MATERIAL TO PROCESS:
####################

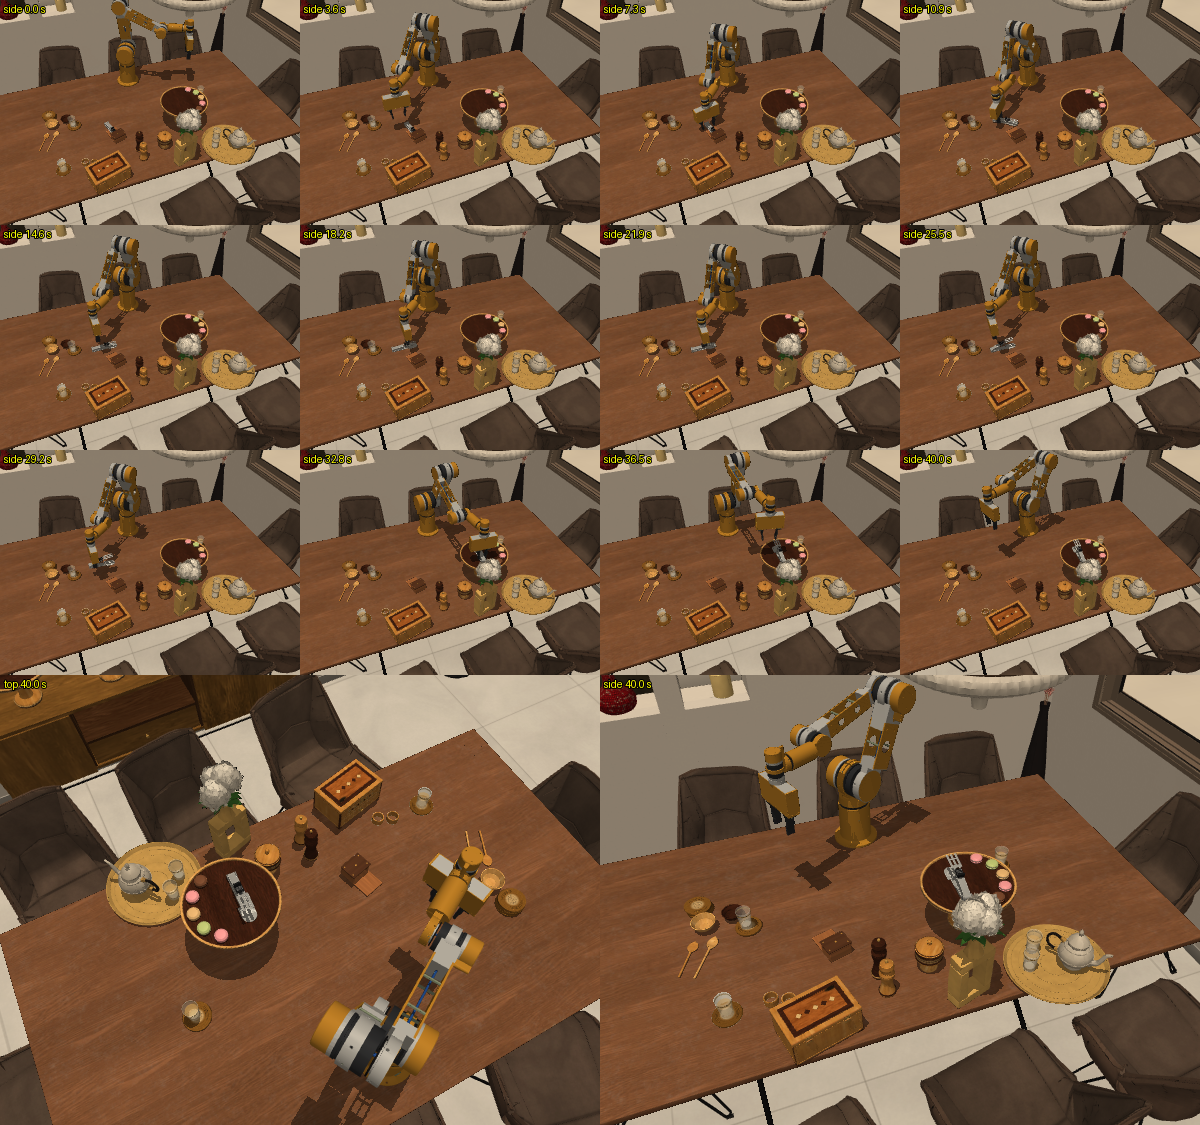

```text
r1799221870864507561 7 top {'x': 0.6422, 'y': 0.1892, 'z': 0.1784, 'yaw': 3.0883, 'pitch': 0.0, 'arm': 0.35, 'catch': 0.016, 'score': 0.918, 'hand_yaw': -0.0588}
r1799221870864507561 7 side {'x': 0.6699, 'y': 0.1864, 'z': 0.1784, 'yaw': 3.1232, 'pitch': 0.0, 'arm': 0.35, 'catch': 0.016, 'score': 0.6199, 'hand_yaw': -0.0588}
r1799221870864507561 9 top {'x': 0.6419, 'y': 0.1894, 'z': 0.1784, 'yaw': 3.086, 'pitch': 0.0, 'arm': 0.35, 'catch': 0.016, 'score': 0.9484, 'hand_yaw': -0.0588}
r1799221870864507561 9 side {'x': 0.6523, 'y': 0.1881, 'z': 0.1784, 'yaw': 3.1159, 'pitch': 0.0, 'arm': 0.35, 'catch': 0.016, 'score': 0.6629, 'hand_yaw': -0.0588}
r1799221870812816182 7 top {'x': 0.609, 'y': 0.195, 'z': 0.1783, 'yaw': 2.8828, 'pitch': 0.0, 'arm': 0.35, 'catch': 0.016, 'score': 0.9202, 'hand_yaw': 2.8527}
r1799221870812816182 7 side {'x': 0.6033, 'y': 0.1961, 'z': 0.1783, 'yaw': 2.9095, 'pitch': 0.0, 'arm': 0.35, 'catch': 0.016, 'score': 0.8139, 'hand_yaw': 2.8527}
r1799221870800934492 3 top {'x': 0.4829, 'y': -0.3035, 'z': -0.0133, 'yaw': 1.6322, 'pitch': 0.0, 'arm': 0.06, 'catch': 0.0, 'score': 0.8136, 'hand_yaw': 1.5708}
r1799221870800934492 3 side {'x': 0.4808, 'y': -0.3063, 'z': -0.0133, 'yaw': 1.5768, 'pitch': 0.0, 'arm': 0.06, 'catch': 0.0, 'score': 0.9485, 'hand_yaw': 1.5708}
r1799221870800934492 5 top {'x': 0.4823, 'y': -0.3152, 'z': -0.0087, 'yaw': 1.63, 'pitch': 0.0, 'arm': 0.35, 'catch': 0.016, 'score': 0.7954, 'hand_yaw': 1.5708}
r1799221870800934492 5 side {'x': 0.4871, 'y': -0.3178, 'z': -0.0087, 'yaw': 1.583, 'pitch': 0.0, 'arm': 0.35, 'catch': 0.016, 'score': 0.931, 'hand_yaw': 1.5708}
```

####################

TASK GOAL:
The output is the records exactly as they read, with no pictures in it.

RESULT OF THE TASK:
```text
r1799221870864507561 7 top {'x': 0.6422, 'y': 0.1892, 'z': 0.1784, 'yaw': 3.0883, 'pitch': 0.0, 'arm': 0.35, 'catch': 0.016, 'score': 0.918, 'hand_yaw': -0.0588}
r1799221870864507561 7 side {'x': 0.6699, 'y': 0.1864, 'z': 0.1784, 'yaw': 3.1232, 'pitch': 0.0, 'arm': 0.35, 'catch': 0.016, 'score': 0.6199, 'hand_yaw': -0.0588}
r1799221870864507561 9 top {'x': 0.6419, 'y': 0.1894, 'z': 0.1784, 'yaw': 3.086, 'pitch': 0.0, 'arm': 0.35, 'catch': 0.016, 'score': 0.9484, 'hand_yaw': -0.0588}
r1799221870864507561 9 side {'x': 0.6523, 'y': 0.1881, 'z': 0.1784, 'yaw': 3.1159, 'pitch': 0.0, 'arm': 0.35, 'catch': 0.016, 'score': 0.6629, 'hand_yaw': -0.0588}
r1799221870812816182 7 top {'x': 0.609, 'y': 0.195, 'z': 0.1783, 'yaw': 2.8828, 'pitch': 0.0, 'arm': 0.35, 'catch': 0.016, 'score': 0.9202, 'hand_yaw': 2.8527}
r1799221870812816182 7 side {'x': 0.6033, 'y': 0.1961, 'z': 0.1783, 'yaw': 2.9095, 'pitch': 0.0, 'arm': 0.35, 'catch': 0.016, 'score': 0.8139, 'hand_yaw': 2.8527}
r1799221870800934492 3 top {'x': 0.4829, 'y': -0.3035, 'z': -0.0133, 'yaw': 1.6322, 'pitch': 0.0, 'arm': 0.06, 'catch': 0.0, 'score': 0.8136, 'hand_yaw': 1.5708}
r1799221870800934492 3 side {'x': 0.4808, 'y': -0.3063, 'z': -0.0133, 'yaw': 1.5768, 'pitch': 0.0, 'arm': 0.06, 'catch': 0.0, 'score': 0.9485, 'hand_yaw': 1.5708}
r1799221870800934492 5 top {'x': 0.4823, 'y': -0.3152, 'z': -0.0087, 'yaw': 1.63, 'pitch': 0.0, 'arm': 0.35, 'catch': 0.016, 'score': 0.7954, 'hand_yaw': 1.5708}
r1799221870800934492 5 side {'x': 0.4871, 'y': -0.3178, 'z': -0.0087, 'yaw': 1.583, 'pitch': 0.0, 'arm': 0.35, 'catch': 0.016, 'score': 0.931, 'hand_yaw': 1.5708}
```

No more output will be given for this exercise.